SPSS Statistics (version 24.0) was used for the statistical analyses. Continuous data are expressed as mean ± SD or as the median (interquartile range) where appropriate. Categorical data are expressed as frequencies (%). Categorical data are analyzed by Chi-square and continuous data by a paired t-test.

3. Results

A total of 86 patients were identified who were receiving maintenance treatment with Remicade® or Inflectra® and were switched to Flixabi®. Seven patients were excluded due to immature data at the time of data collection. None of the patients switched infliximab brands before. Patients had an average age of 51.8 years (SD 11.1), had a disease duration of almost 9.8 years (SD 6.5), and were treated with infliximab (Remicade® or biosimilar in-fliximab Inflectra®) for a mean duration of 4.4 years (SD 2.7).

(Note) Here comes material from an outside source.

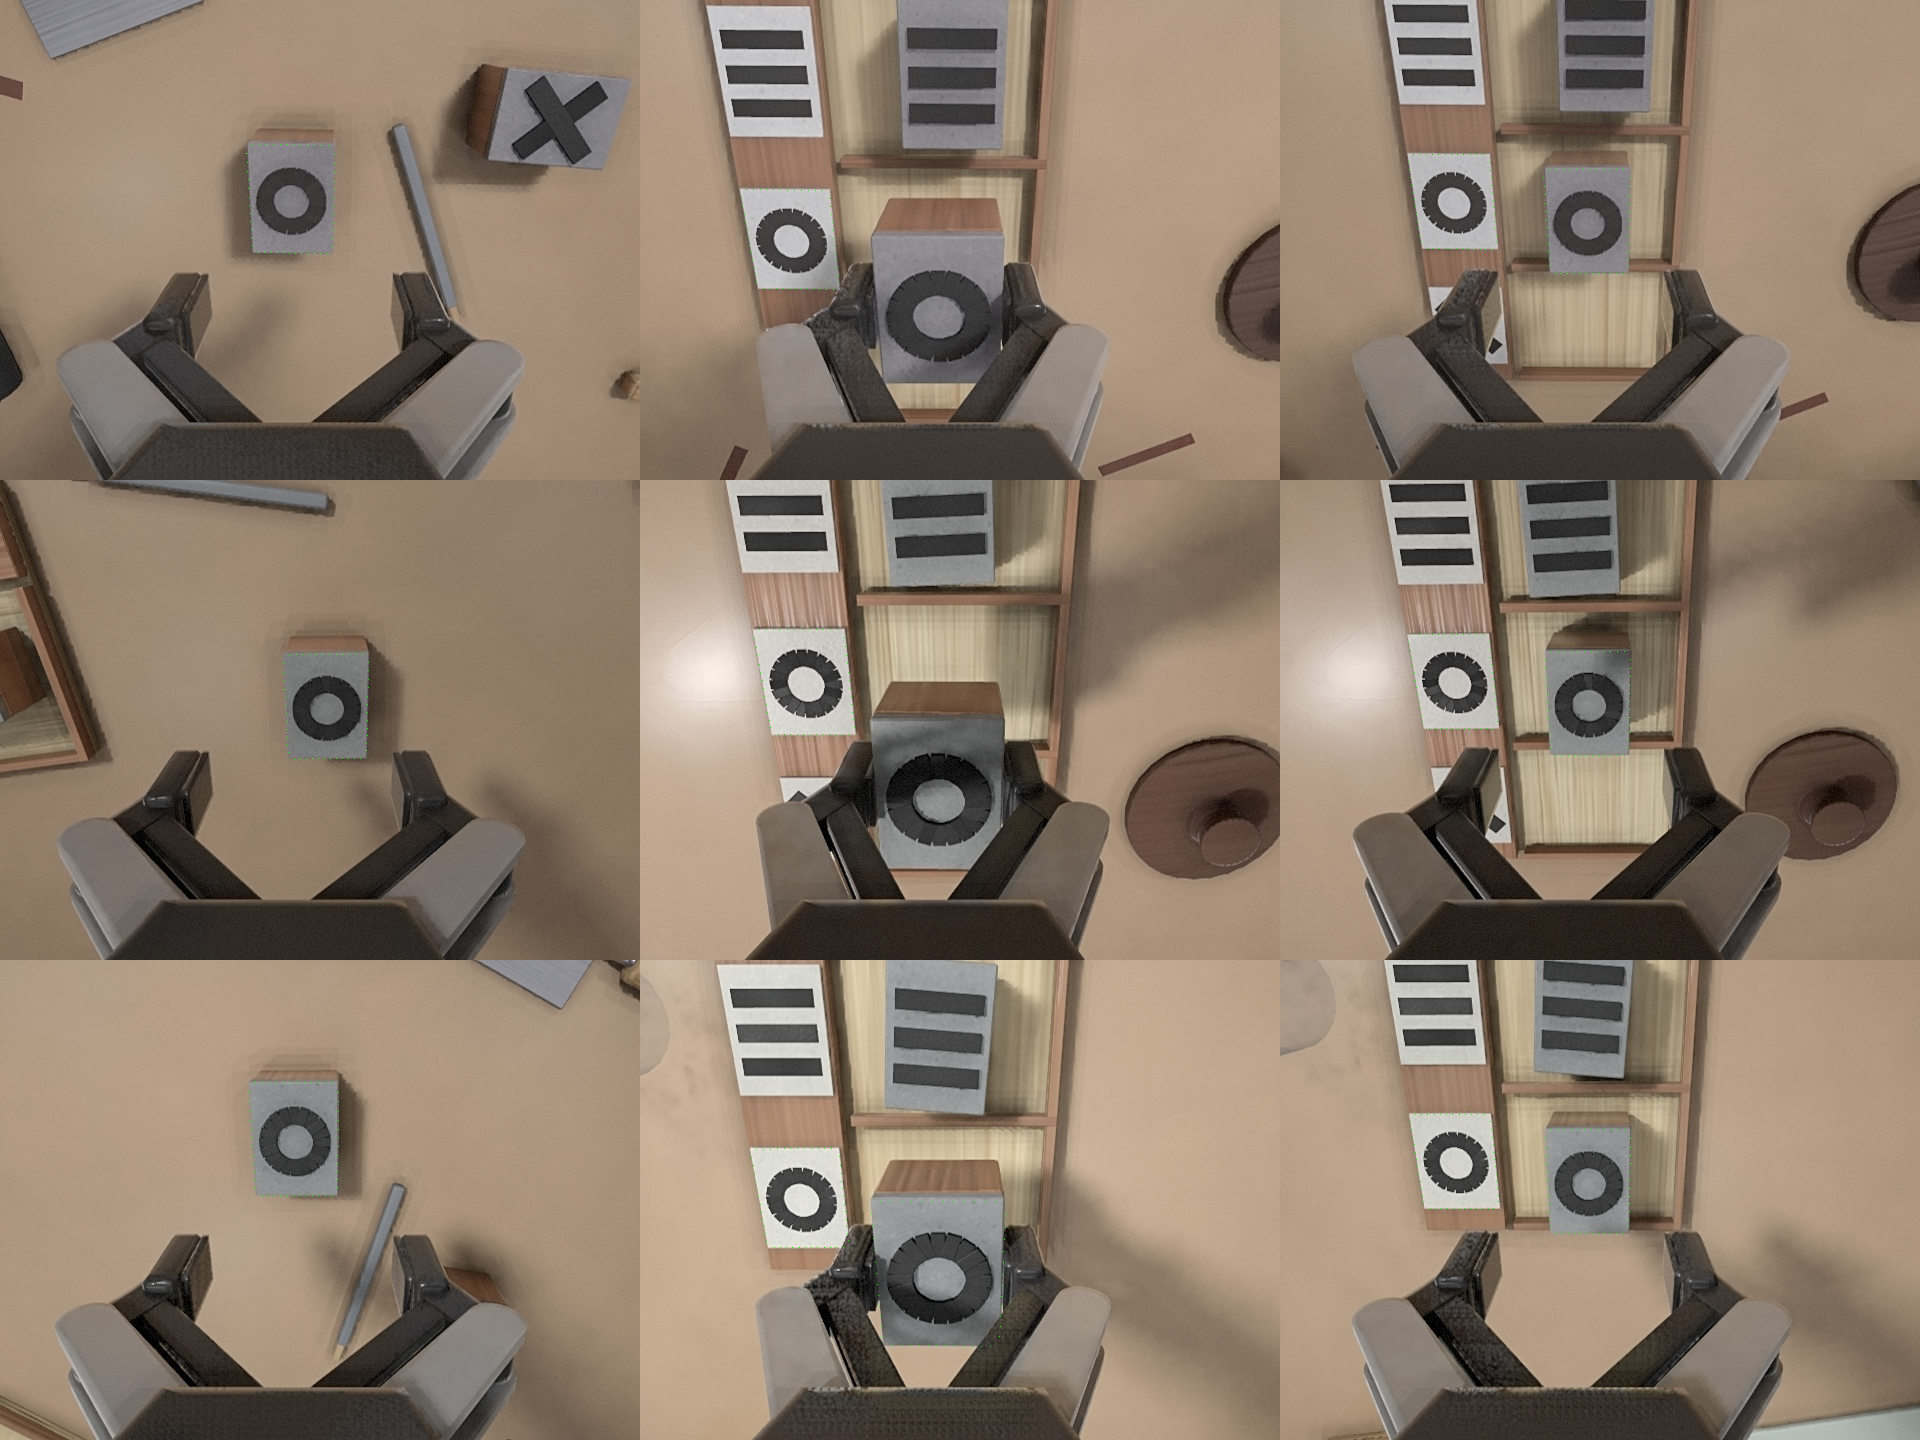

All patients were treated at a dose of 5 mg/kg except for one patient who was treated with 7.5 mg/kg. The dose did not change in the time after switching for any patient. Treatment intervals were the same for 60 (76%) patients during follow-up, whereas the interval was prolonged with one and two weeks for respectively eight (10%) and 10 (13%) patients. Only one patient was dosed at a one-week shorter interval after switching. Half of the patients had a pulmonary treatment indication. A complete overview of the baseline characteristics is presented in Table 1.

3.1. Primary Endpoint

None of the 79 patients included in this study had to discontinue infliximab during the first 6 months after active switching from infliximab originator to a biosimilar or within the group of infliximab biosimilars.

3.2. Secondary Endpoints

3.2.1. Safety

Out of thirteen patients who reported adverse events related to infliximab prior to switching, three patients also reported an adverse event related to Flixabi® treatment. In total, five patients reported an adverse event related to Flixabi® treatment. No major adverse events were reported. None of the patients experienced infusion reactions. Two patients experienced general malaise and three patients experienced arthralgia or muscle strains who were switched back to Remicade®. Two patients were switched back after 6, 5, and 9 months and reported an increase in quality of life after the switch back to Remicade®. Infliximab trough levels did not vary significantly over time regardless of Remicade® or Flixabi® treatment for both patients. An overview of the adverse events related to infliximab presented in Table 2.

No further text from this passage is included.